Taking a step back and watching her manage the troop, you can readily see a painter's eye at work. As players move about the rehearsal space, White scans the scene like a skilled artist surveying an unfinished canvas. It's a skill she developed as a child assisting her father, a professional painter, becoming his eyes in the studio as he slowly lost his vision to a degenerative illness.

"Where did I exit from last scene?" asked Luis Navarro, a local actor featured in White's block of eight plays she's directing for the festival

"You went stage left," answered Jessica Pusceddu, another actress in the troop.

"That's right," murmured White from the corner of the room.

As a director White takes the back seat while the actors coordinate among themselves. Originally trained under famed abstract expressionist master Milton Resnick, she's used to letting the creative process run its course. Instead she lets the players do their work while carefully adjusting from afar. But unlike her abstract paintings, White's plays are taken directly from her personal life.

The One-Minute Play Festival is America's largest and longest running short-form theatre company in the country, founded by Producing Artistic Director, Dominic D'Andrea. It is barometer project which investigates the zeitgeist of different communities through dialogue and performance. In each city of the 20 cities where it has occurred, the festival works with partnering organizations to identify programs or initiatives in each community to support with the proceeds from the work. The goal is to find ways give directly back to the artists in each community. For a city with a blossoming arts, the need for local writers, directors and performers has never been greater.

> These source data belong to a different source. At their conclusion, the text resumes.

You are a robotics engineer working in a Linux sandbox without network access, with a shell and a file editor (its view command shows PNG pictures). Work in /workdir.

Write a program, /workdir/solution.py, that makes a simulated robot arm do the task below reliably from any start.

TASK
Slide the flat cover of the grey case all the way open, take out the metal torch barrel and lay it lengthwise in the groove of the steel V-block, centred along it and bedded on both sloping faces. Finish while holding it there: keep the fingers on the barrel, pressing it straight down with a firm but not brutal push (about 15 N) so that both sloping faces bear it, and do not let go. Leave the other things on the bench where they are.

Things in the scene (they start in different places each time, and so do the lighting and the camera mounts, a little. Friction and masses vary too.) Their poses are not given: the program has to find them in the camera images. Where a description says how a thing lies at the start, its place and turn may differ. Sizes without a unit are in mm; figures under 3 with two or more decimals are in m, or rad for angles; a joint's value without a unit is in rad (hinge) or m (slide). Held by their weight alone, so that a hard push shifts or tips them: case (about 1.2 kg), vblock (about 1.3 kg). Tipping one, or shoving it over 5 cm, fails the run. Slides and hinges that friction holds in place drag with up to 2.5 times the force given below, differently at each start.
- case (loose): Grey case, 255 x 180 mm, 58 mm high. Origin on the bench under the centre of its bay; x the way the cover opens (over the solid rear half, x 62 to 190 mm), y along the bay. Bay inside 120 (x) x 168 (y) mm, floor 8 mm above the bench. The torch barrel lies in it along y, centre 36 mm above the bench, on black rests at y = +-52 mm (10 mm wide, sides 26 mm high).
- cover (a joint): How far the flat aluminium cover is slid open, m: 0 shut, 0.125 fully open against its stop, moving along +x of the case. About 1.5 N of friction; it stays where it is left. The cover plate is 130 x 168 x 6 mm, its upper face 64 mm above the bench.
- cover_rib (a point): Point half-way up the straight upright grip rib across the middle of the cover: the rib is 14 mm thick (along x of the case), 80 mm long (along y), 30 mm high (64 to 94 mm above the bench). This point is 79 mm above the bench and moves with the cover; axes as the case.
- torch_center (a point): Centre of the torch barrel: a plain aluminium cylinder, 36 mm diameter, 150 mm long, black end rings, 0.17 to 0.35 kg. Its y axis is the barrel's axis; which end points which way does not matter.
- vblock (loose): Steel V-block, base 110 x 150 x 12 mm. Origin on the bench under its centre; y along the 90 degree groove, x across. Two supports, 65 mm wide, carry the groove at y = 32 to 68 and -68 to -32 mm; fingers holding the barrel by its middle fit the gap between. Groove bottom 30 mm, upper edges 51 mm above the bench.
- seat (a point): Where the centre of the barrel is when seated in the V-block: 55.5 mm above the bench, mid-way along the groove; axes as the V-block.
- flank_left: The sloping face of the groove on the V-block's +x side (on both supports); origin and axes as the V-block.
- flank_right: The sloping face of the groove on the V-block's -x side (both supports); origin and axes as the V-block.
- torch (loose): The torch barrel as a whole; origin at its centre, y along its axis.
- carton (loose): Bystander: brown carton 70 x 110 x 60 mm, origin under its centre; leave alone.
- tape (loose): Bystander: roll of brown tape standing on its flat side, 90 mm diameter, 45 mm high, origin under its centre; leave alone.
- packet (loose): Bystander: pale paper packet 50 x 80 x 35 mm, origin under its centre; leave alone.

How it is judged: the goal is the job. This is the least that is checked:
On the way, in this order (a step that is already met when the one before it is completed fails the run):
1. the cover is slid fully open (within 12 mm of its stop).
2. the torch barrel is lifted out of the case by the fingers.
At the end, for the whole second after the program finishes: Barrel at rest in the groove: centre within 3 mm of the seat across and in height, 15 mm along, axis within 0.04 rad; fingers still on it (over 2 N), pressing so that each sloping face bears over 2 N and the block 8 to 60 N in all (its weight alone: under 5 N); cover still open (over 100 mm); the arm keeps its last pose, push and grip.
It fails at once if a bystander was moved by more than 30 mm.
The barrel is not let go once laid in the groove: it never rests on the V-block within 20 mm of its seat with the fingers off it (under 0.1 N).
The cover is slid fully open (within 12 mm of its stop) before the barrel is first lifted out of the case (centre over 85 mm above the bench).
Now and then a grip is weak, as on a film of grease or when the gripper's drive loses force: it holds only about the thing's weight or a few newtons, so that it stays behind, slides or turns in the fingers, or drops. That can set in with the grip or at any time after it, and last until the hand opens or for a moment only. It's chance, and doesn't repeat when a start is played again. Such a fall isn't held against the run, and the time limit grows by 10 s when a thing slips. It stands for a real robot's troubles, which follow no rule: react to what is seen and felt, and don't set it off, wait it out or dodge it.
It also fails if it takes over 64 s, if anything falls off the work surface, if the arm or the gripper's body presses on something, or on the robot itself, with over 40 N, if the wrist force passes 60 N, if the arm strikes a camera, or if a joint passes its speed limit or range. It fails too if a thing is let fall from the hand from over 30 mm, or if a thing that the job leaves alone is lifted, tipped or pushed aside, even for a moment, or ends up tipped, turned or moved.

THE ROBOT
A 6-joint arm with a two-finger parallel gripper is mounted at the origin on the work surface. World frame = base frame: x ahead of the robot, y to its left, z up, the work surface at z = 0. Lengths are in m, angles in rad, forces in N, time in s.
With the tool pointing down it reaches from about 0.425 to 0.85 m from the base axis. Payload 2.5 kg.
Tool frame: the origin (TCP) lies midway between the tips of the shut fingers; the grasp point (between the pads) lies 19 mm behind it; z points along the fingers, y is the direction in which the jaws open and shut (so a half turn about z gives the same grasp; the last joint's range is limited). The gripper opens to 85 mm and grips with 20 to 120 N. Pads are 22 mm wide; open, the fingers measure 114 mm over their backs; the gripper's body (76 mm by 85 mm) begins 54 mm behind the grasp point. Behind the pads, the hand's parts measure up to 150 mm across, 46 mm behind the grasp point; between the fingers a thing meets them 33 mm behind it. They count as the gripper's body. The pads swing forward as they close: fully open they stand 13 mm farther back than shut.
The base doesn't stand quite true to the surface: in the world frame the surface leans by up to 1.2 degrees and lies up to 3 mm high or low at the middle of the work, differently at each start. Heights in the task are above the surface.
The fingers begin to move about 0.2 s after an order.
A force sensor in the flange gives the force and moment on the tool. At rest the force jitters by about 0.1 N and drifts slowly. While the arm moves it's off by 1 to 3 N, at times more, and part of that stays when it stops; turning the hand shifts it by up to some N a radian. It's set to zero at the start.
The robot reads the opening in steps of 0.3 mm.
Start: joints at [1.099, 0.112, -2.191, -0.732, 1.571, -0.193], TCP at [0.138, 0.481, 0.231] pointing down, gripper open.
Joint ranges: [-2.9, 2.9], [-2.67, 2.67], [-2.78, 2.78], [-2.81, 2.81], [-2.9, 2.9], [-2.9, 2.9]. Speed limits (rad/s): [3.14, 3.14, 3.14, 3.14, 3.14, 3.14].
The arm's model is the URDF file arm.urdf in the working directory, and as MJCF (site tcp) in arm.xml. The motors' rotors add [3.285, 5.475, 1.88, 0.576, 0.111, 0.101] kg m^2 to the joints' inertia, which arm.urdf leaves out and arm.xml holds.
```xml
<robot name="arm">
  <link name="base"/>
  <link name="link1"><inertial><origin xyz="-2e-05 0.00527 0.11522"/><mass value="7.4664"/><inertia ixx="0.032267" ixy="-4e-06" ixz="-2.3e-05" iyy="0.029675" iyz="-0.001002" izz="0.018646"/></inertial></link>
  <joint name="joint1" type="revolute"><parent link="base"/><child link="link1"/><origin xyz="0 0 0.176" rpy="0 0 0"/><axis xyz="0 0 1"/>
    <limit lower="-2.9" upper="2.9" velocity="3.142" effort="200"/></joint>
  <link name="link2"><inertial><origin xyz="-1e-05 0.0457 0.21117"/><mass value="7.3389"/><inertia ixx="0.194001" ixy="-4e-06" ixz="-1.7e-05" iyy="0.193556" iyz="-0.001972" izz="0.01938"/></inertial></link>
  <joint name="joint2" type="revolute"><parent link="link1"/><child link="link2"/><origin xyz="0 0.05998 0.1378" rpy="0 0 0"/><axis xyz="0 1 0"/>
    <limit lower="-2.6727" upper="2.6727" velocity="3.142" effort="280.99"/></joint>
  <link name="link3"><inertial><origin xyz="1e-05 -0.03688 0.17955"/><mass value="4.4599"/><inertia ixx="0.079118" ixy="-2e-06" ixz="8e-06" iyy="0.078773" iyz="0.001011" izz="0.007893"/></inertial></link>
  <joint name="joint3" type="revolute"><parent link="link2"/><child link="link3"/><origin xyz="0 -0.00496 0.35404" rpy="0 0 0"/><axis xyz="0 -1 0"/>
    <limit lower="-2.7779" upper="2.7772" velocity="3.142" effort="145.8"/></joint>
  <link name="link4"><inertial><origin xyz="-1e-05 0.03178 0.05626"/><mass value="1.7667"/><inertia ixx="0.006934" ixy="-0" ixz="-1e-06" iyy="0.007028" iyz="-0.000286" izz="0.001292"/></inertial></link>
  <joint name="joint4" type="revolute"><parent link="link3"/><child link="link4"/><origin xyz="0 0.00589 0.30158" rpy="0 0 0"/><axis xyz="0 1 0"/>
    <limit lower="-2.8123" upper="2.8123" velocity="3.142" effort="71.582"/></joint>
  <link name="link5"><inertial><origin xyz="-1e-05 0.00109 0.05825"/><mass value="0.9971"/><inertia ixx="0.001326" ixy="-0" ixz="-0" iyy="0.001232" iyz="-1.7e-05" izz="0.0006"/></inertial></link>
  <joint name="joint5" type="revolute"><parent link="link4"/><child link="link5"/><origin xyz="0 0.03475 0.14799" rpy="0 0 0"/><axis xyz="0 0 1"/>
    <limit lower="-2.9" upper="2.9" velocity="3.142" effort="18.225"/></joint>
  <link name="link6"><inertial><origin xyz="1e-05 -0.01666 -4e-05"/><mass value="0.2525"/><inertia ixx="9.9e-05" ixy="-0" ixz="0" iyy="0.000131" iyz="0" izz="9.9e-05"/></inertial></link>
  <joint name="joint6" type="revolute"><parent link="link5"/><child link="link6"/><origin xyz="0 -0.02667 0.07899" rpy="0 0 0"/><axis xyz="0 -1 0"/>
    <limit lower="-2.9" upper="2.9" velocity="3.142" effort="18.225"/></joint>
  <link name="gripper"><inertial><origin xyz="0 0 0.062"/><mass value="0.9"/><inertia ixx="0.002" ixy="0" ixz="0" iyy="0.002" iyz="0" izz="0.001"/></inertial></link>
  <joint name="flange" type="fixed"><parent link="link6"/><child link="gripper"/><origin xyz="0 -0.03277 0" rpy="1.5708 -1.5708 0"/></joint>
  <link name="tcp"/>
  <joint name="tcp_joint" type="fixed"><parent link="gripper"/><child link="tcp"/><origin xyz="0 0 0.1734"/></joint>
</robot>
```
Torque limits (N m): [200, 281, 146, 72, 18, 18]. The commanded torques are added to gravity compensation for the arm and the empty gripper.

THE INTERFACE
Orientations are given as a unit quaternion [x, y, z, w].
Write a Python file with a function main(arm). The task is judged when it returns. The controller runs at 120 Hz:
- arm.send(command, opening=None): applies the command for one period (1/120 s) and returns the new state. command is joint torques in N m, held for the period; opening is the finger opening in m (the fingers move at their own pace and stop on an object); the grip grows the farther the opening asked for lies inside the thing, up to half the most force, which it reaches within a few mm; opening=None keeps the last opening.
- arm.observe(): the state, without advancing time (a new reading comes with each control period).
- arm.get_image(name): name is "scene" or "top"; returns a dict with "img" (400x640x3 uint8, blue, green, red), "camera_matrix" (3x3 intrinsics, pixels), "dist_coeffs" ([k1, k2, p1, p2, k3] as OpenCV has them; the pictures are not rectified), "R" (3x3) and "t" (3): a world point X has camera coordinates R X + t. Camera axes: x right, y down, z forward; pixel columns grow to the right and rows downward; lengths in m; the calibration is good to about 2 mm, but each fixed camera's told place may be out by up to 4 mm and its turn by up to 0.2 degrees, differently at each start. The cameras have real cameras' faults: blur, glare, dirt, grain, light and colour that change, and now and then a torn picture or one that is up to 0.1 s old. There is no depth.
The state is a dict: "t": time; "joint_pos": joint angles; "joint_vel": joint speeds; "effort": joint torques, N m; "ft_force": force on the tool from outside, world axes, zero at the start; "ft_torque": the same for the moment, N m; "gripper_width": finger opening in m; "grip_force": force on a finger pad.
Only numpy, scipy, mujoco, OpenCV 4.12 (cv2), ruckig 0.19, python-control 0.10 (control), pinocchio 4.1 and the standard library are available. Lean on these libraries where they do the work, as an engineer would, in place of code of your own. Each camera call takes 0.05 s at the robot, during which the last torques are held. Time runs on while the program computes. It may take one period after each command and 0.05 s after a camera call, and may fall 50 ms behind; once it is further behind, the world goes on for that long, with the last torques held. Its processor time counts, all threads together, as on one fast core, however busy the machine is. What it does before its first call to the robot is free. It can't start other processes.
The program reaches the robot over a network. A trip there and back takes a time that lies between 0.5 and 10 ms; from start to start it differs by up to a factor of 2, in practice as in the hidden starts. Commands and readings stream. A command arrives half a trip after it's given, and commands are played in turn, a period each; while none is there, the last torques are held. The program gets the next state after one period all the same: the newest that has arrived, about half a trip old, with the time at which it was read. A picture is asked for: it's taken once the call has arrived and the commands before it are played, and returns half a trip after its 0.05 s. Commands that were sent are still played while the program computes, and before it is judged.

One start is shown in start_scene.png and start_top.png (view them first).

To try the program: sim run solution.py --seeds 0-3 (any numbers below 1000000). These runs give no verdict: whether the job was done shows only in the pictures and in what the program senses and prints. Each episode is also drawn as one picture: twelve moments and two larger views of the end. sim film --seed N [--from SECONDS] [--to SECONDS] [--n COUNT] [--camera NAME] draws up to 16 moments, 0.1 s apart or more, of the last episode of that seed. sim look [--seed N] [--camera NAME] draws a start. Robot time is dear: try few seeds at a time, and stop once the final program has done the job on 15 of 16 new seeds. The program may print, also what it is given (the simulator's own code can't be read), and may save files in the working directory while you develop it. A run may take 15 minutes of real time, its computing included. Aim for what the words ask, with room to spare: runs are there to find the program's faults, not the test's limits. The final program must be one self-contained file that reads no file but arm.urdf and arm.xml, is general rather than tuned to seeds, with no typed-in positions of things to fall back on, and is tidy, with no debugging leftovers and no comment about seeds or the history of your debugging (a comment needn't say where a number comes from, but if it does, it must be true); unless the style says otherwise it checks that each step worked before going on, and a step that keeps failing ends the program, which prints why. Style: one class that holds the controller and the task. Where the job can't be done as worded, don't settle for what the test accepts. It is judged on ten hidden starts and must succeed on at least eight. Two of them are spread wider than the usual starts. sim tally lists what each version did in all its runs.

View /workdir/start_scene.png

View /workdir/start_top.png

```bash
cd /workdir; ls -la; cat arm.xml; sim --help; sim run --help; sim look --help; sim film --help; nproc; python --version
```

"We told the writers to try and encapsulate themes from the local community," D'Andrea told the New Times. "It's about speaking to the cultural zeitgeist in the here and now more than anything else."

The plays ran the gamut of topics from the lighthearted, to informative, and even the emotionally gut wrenching. "Waterfront South Florida" by Matt Stabile addressed the ironies of Miami Beach's thriving real estate market with the city slowly sinking into the Atlantic. "Tinder Hooks" by the Deering Estate's resident dramatist, Vanessa Garcia, caricatured the new ways urbanites can establish relationships in the digital age.

On the other hand, "Victims" by Bob Bowersox tackled the issue of police brutality, a topic of both national and local significance. In particular Bowersox was interested in the tasering death of 18-year-old street artist Israel Hernandez last year.

The large breadth of motifs, not only speaks to Miami's diverse and ever growing community, to the large swath of playwrights commissioned for the festival.

"Our youngest playwright is about 17, and we have writers in their 60s too, it runs the gamut," explained White. "The festival commissions work from the playwrights, throws all the plays into a pot, then divides them into large blocks based on related themes and assigns them to one of seven directors."

Apart from directing a chunk of plays, White also wrote a couple of original pieces for the festival, including a short riff on Art Basel. "It's a locals take on the absurdity of having the world's largest art convention and a huge protest rally that shut down the Julia Tuttle Causeway all in the same weekend."

In case you missed this year's One Minute Play Festival, you can watch a recording of the performances online at OneMinutePlayFestival.com, or wait for next year's installment. Either way, it's your chance to support a locals take on Miami's ever expanding cultural relevance on the national stage.